Incident reporting. Every detection creates an incident record visible in the control panel. The record includes the file path, threat name, detection time, and current status. You also receive an email notification so you know about the detection even if you are not logged in to the control panel.

Complementary layers. File scanning works alongside ModSecurity WAF (blocking exploit attempts before they succeed), bot detection (blocking automated vulnerability scanners), and container isolation (preventing cross-account infections). The goal is to stop the malware from getting in, but the file monitoring catches it if the other layers miss something.

Summary#

Checking a website for malware involves two layers: external scanning (Google Safe Browsing, Sucuri SiteCheck, VirusTotal) catches visible symptoms like injected content and blacklisting, while server-side scanning (WP-CLI checksums, ClamAV, manual file inspection) catches hidden backdoors and obfuscated code.

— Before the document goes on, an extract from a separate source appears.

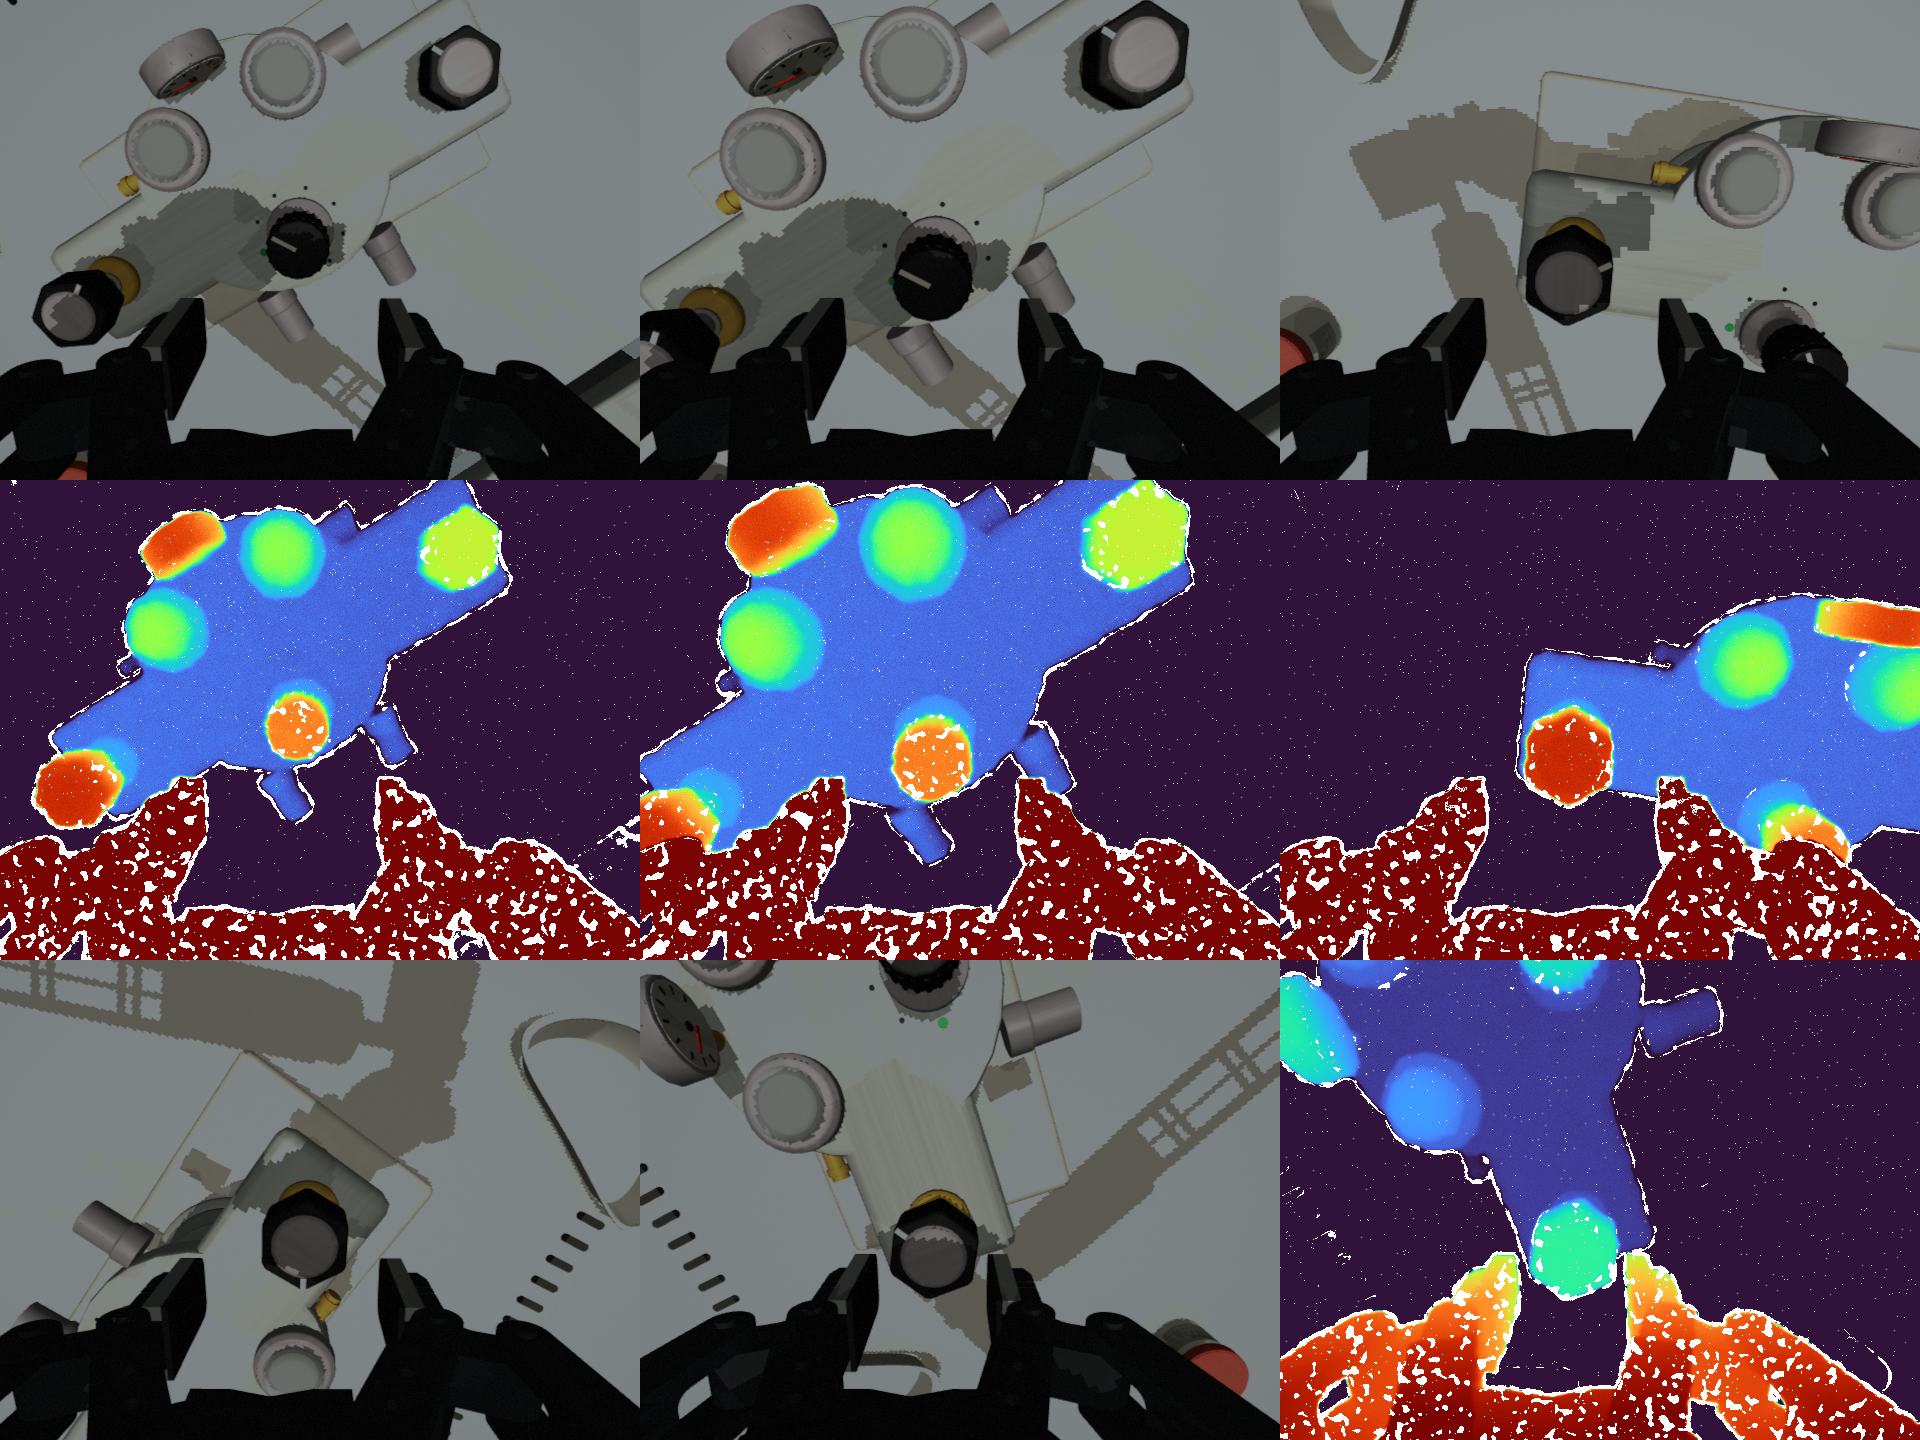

External scans are fast and require no server access, but miss conditional malware, server-side backdoors, and database injections. Server-side scans catch more but require SSH access and take longer. The most thorough approach uses both: external scans for a quick check, then server-side scans for confirmation.

For ongoing protection, combine a WordPress security plugin (for application-level monitoring) with server-level file integrity monitoring (for catching what WordPress plugins cannot see). If your scan finds malware, back up the infected state, identify the entry point, clean or restore, and harden the site before considering it resolved. For the complete cleanup process, see WordPress malware: how it gets in and how to remove it.